I created a blog because I wanted to share my thoughts with the world. However, I haven’t posted anything in awhile because I did not know what to write about it. I was in the midst of a couple of drafts, but I was not passionate about what I was writing. I don’t want to write just for the sake of posting something, I want to write because I have something important to say. I needed to be inspired, but I couldn’t find the inspiration to write something worth posting.
Now that it is the new year I have finally found something I want to share with everybody. Recently I have been going through some personal troubles. I do not often tell others about my problems and there have been several times where I have felt like I wanted to give up. I wanted to give up on everything, because I felt like there is no point in continuing with life. I am currently a student in university and I’m not sure if I a hundred percent like it. Being in university, I’ve been distant from some people in my life. Being distant from these people have made me wonder why some say they will always care about you, but end up forgetting about you. I do not understand this because I am not like this. I understand that people change and become busy, but they are certain people that have stuck by me for years, so why is it that some people forget about you? With the combination of my never ending thoughts about my troubles insomnia has caused me to become a tired,empty, lifeless zombie roaming the earth.
I needed to be reminded why I shouldn’t give up on myself, and there are two people who reminded me why I am living. Firstly, my mother. My mother is the most difficult person on the planet. I have said terrible things to my mother, but she’s always been there for me. She works herself to exhaustion, but makes sure my siblings and I, have the best of everything. Like most people my mom wanted to go to school and travel the world, instead she got married and had three children. Sometimes I think that my mom does not deserve the life she has. I even think that it’s okay if my siblings and I weren’t born because than she would be able to have the life she wanted. She would be happy. My mom is one of the strongest people I know and I don’t know how she does it. I would not be able to raise three children.After all, I am lucky to have a mom who did not stop give up on herself or her children, the best way I can repay her is to be successful and happy. Once my siblings and I are successful we can take care of her so she can know that her life was worth something.
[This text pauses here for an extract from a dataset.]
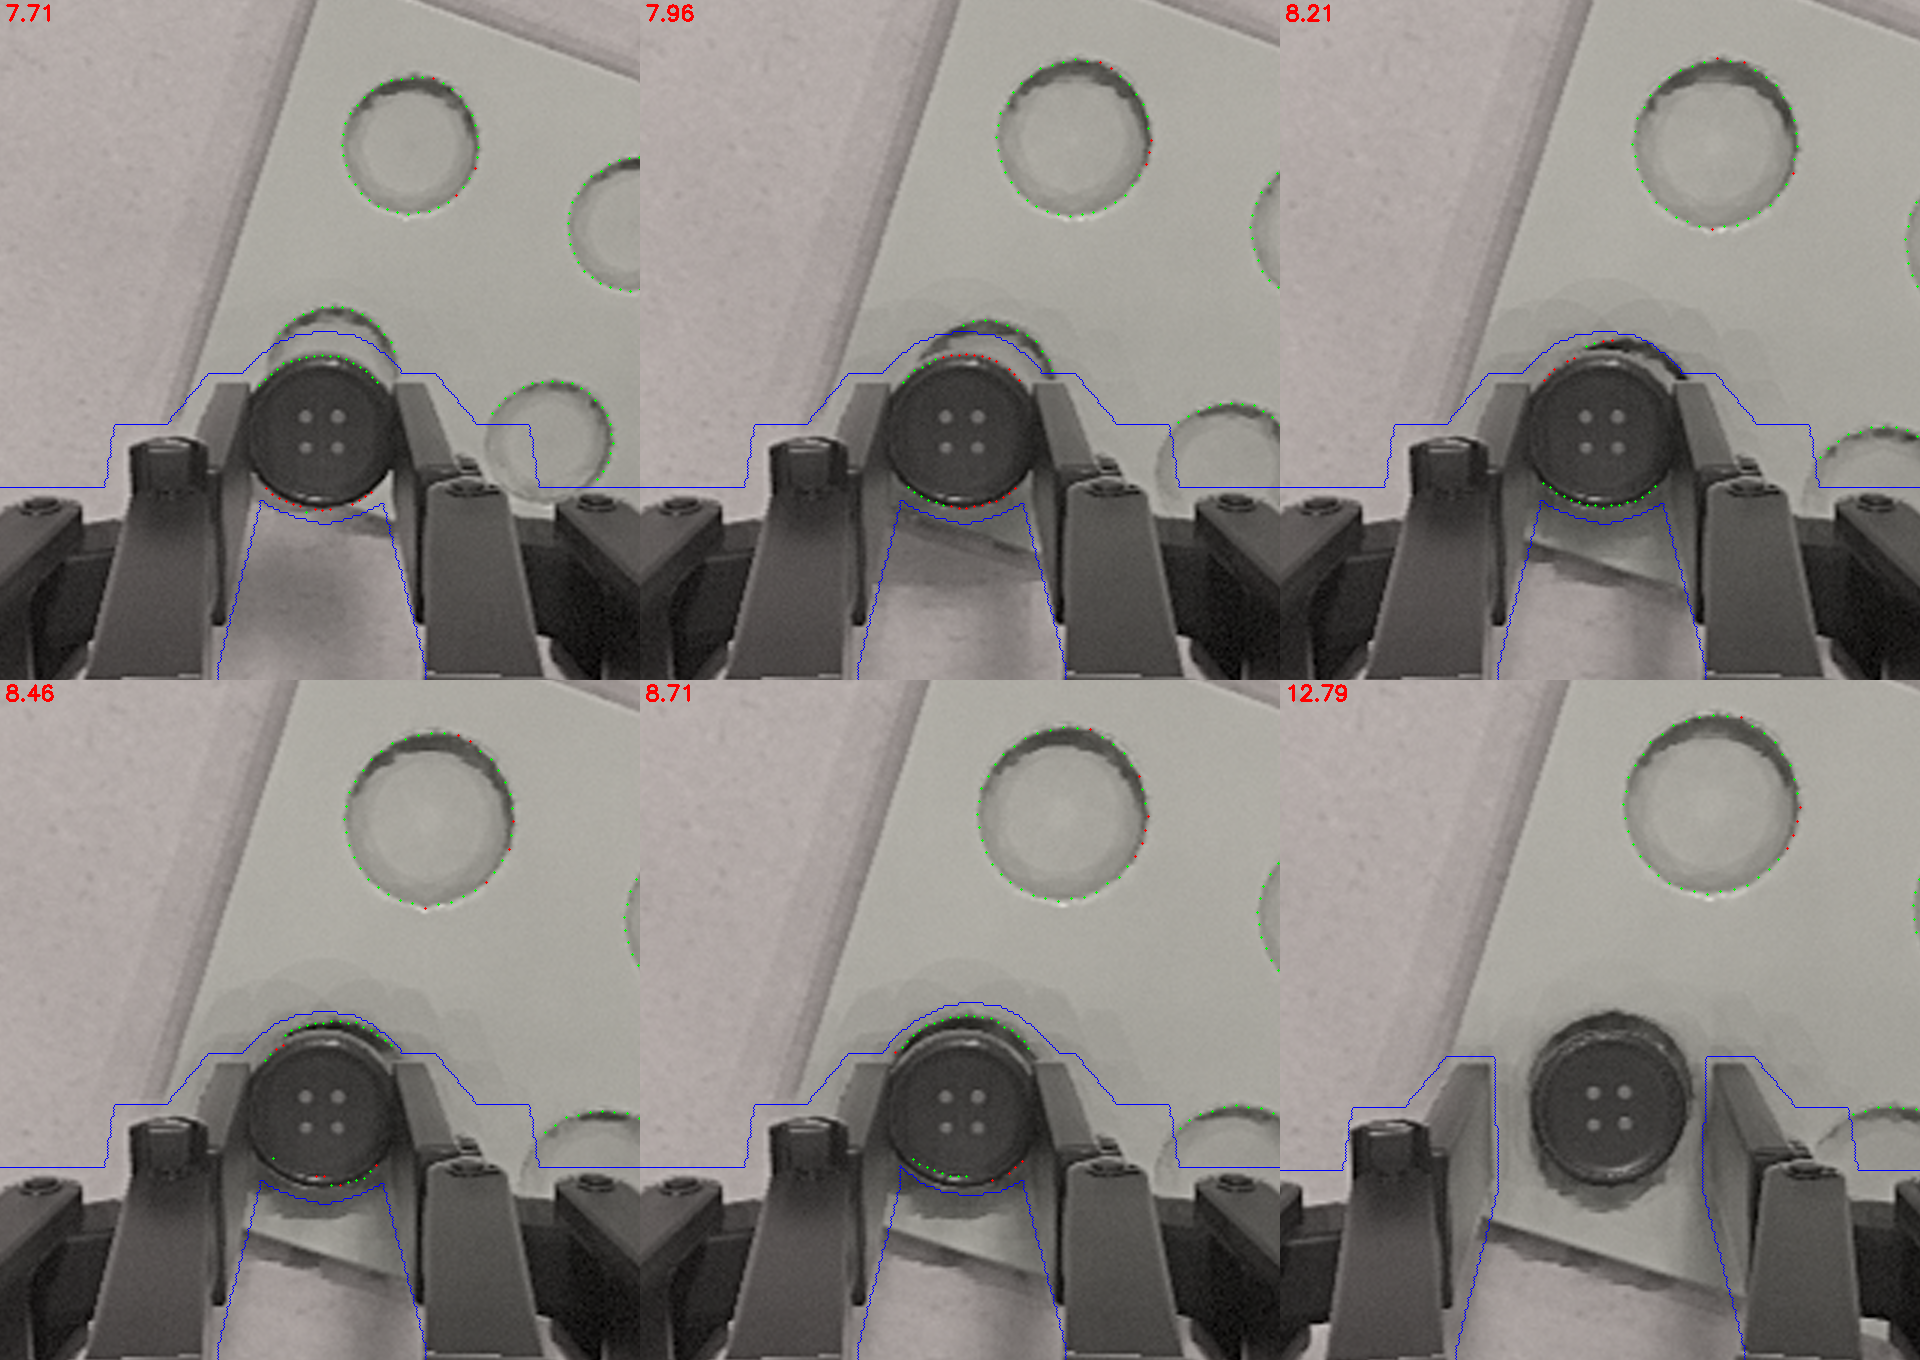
Another person that reminded me why I can not give up, is my friend Kimberly. I met her in my junior year of high school and we’ve been friends ever since. Kim has taught me that is important to love yourself. She has taught me that life is to short to weep for hours just because something isn’t going according to plan. Feeling sorry for yourself is not going to make your life better. The only way your life can improve is to be thankful and never stop striving for your goals. Despite her hardships Kim never stops being herself and continues to make the most of her life. I don’t think I realized how grateful I am for her friendship, until I saw her video on her youtube channel called New Year Checklist. I know some day she will be a Youtube phenomenon because she didn’t give up on herself. The world will realize how fabulous she is, and she will inspire not only me but thousands of people.
Hence, I would like to take the time to say thank you to my mother and Kim for inspiring me and reminding how much I have to live for. This new year I learned that you have to believe things are going to get better, because if you don’t you will never be inspired. Be thankful for what you have and for those who are there for you. Despite your hardships, you have to believe you deserve happiness because that is only the way your year will be better.